敵を裏切るなら、まずは味方になってから?

「遅い...」

 

 

ザーボンはポツリとつぶやく。

いくら待っても、ドドリアが帰ってこない。

フリーザの側近であるが故に、そう易々とやられる彼ではない事はわかっている。

だから、あの3人を簡単に捕まえてくるだろうと思っていたが、予想が外れてフリーザの額には徐々に苛立ちが見え隠れし始めた。

ほんの少しだけいい話といえば、全滅したかに見えたフリーザ軍にアプールと言う兵士がまだ生きていたことか。

ただそれは、フリーザを満足させる程の知らせではない。

 

 

 

「仕方ありませんね。

ザーボンさん、アプールさん、残りのドラゴンボールを探してください。

えぇ、スカウターがない以上しらみつぶしに探す他ないでしょう?

私は艦に戻り、ギニュー特戦隊と予備のスカウターを持ってきてもらいます。

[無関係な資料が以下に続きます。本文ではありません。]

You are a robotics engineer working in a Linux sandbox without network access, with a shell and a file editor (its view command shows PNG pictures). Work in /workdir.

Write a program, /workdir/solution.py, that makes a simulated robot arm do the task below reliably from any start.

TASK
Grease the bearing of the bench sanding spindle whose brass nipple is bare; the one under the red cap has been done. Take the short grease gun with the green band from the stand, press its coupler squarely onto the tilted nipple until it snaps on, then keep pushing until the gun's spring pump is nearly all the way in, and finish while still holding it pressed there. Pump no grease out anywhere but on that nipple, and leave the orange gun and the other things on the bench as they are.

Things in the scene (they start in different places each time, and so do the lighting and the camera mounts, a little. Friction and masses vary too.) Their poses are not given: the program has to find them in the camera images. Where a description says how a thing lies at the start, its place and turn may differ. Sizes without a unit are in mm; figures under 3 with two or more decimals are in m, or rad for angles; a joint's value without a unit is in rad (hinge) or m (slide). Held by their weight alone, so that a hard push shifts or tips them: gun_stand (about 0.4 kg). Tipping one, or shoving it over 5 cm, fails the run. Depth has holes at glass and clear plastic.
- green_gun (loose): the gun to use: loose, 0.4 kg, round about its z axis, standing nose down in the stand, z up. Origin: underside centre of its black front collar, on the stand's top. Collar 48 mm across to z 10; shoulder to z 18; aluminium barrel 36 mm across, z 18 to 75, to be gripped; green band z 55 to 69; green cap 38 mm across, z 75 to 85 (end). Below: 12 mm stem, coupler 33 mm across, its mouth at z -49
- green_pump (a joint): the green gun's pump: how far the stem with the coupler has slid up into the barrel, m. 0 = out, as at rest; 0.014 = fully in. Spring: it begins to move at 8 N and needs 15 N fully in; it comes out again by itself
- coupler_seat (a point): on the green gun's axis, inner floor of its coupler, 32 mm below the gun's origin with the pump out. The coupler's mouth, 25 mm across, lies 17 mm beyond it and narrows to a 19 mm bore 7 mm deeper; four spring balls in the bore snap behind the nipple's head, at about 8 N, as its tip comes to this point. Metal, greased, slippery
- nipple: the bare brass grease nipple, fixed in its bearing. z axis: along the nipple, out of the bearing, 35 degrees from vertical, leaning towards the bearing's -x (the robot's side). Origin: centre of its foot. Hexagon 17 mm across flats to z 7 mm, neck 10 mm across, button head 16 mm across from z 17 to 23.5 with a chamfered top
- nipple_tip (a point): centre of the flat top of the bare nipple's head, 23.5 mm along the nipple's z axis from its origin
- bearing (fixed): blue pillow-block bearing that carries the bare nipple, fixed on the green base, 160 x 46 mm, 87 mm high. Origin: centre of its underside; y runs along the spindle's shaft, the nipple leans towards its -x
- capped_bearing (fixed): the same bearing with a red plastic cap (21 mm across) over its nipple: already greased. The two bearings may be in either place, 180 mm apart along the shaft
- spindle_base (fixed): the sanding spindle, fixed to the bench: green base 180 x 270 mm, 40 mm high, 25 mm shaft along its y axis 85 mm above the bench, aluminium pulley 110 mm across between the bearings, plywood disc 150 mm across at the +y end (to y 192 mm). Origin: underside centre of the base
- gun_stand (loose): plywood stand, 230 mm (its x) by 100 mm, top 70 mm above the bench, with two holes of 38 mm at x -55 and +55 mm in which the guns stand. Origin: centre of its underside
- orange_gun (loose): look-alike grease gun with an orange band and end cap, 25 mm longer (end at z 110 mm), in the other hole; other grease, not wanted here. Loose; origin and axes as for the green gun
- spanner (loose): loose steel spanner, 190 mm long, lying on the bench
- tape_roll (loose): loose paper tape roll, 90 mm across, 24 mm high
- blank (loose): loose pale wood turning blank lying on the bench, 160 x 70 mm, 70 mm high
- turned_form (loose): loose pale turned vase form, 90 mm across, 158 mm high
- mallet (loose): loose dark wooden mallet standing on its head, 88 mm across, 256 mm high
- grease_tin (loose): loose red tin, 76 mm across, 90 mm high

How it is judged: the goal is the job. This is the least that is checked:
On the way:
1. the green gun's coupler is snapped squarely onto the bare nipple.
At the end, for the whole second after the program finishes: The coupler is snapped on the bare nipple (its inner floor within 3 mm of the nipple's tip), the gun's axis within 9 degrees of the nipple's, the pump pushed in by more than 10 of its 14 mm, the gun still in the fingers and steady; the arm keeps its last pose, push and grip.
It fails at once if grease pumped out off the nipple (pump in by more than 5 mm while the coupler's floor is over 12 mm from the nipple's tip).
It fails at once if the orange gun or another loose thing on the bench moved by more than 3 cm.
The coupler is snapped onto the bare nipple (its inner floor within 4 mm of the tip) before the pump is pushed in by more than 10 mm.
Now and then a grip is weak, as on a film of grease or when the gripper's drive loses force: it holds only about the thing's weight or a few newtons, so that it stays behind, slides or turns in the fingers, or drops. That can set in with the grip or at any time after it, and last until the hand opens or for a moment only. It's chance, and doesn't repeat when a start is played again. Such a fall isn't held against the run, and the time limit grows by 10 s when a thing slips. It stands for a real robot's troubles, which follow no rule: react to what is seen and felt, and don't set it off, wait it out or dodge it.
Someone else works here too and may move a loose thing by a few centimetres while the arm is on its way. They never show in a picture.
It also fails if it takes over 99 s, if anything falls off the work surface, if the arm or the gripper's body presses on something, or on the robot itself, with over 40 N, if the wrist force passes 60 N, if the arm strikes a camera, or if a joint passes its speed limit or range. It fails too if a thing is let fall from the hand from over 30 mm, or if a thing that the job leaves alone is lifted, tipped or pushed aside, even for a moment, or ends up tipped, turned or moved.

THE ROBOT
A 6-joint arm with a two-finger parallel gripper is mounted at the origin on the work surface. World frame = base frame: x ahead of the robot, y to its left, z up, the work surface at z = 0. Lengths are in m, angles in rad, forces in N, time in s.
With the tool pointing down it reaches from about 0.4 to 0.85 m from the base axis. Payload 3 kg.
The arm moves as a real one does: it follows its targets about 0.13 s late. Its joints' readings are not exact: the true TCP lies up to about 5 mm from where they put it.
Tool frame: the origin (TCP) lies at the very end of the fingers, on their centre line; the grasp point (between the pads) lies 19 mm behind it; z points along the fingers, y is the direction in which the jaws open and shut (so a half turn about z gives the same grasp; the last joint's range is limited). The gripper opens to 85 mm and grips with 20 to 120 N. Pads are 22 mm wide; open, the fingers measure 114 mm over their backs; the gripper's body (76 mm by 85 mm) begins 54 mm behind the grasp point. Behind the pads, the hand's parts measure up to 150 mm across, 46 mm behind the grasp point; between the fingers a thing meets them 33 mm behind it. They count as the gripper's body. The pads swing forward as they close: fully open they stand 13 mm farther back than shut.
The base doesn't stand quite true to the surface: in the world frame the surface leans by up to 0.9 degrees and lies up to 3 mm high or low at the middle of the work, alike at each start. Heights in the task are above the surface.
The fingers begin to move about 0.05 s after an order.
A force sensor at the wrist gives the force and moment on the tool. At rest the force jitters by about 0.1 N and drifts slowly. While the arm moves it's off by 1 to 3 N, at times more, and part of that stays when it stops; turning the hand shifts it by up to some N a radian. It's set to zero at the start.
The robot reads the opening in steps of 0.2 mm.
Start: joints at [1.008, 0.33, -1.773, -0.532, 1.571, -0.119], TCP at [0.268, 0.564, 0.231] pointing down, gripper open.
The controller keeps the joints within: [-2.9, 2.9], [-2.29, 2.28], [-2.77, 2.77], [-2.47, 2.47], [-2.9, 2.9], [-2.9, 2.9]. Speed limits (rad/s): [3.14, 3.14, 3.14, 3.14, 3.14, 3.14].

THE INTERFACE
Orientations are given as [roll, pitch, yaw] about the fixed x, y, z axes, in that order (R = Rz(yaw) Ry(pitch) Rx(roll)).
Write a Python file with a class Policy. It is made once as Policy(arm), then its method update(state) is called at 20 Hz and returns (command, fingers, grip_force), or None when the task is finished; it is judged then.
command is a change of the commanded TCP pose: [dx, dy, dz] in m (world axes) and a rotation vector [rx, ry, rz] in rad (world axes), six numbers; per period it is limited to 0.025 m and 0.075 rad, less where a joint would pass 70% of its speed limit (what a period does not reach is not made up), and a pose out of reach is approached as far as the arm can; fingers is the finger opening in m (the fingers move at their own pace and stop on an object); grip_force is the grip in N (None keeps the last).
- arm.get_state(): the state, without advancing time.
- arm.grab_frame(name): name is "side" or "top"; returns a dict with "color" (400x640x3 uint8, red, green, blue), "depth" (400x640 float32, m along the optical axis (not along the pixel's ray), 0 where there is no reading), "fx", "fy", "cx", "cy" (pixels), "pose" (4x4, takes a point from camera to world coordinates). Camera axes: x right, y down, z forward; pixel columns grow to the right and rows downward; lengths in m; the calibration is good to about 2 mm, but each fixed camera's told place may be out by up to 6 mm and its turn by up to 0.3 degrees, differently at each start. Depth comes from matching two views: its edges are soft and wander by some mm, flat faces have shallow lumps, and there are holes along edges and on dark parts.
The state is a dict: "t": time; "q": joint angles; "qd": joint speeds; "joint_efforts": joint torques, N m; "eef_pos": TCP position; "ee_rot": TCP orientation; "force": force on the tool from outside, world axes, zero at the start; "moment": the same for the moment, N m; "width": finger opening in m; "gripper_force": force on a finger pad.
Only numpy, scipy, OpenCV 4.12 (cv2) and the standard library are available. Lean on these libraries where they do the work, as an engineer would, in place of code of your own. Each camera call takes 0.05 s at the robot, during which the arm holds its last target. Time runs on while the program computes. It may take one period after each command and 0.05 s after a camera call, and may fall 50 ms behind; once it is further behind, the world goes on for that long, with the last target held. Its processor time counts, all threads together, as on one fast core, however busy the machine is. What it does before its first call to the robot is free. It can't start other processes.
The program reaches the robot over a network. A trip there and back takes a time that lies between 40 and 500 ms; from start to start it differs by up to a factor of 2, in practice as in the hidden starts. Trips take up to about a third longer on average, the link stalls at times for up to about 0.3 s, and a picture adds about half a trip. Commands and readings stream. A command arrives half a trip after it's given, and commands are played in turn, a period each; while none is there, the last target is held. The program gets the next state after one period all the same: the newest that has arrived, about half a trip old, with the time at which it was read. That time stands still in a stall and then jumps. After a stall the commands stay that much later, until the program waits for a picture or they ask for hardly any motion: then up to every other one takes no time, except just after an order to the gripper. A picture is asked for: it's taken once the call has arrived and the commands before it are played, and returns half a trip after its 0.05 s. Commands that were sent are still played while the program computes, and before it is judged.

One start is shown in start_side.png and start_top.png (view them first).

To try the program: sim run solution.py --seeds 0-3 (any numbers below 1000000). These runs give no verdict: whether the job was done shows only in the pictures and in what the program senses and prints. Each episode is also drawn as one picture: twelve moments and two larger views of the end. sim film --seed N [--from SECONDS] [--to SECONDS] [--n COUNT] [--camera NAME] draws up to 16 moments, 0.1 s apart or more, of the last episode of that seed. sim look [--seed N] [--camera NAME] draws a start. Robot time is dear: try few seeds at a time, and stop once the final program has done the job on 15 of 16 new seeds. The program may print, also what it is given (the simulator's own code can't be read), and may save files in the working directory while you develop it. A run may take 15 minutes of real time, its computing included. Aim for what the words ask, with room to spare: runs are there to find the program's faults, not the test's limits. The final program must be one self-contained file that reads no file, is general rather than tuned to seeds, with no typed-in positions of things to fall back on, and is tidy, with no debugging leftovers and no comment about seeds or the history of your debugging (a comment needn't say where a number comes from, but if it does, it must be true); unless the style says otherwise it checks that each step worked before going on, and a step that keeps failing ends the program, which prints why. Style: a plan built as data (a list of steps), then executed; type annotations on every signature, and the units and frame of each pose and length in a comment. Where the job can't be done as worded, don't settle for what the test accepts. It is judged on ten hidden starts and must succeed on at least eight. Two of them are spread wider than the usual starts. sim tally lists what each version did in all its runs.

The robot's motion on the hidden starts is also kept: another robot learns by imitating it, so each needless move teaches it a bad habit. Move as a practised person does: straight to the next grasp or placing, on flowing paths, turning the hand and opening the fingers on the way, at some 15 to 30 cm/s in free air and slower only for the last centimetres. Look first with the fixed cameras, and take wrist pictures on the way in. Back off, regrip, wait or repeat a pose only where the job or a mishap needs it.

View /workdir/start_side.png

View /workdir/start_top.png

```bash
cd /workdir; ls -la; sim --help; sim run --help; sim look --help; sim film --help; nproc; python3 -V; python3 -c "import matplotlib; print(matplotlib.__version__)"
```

」

 

「ギニュー特戦隊!?」

 

「そんな、ギニュー特戦隊がいなくとも「あなたはそのギニューさんたちが来る前までに、ドラゴンボールを集めれば問題ないでしょう?

それと、私なら何か言う前に行動を起こしますがねぇ...?」

 

 

アプールとザーボンは血相を変えて飛び立っていく。

残されたフリーザは、ドラゴンボールを浮かせて母艦へと戻っていく。

 

 

(妙ですね...ザーボンさんの言う通り、何故ギニュー特戦隊を呼ぼうと思ったのでしょう?

この私が、何かに怯えているのでしょうか?

ベジータ?

...いや違う、あの3人?

それも違う...胸騒ぎがしますね...やはり万全を期してギニュー特戦隊を呼ぶのが得策でしょう。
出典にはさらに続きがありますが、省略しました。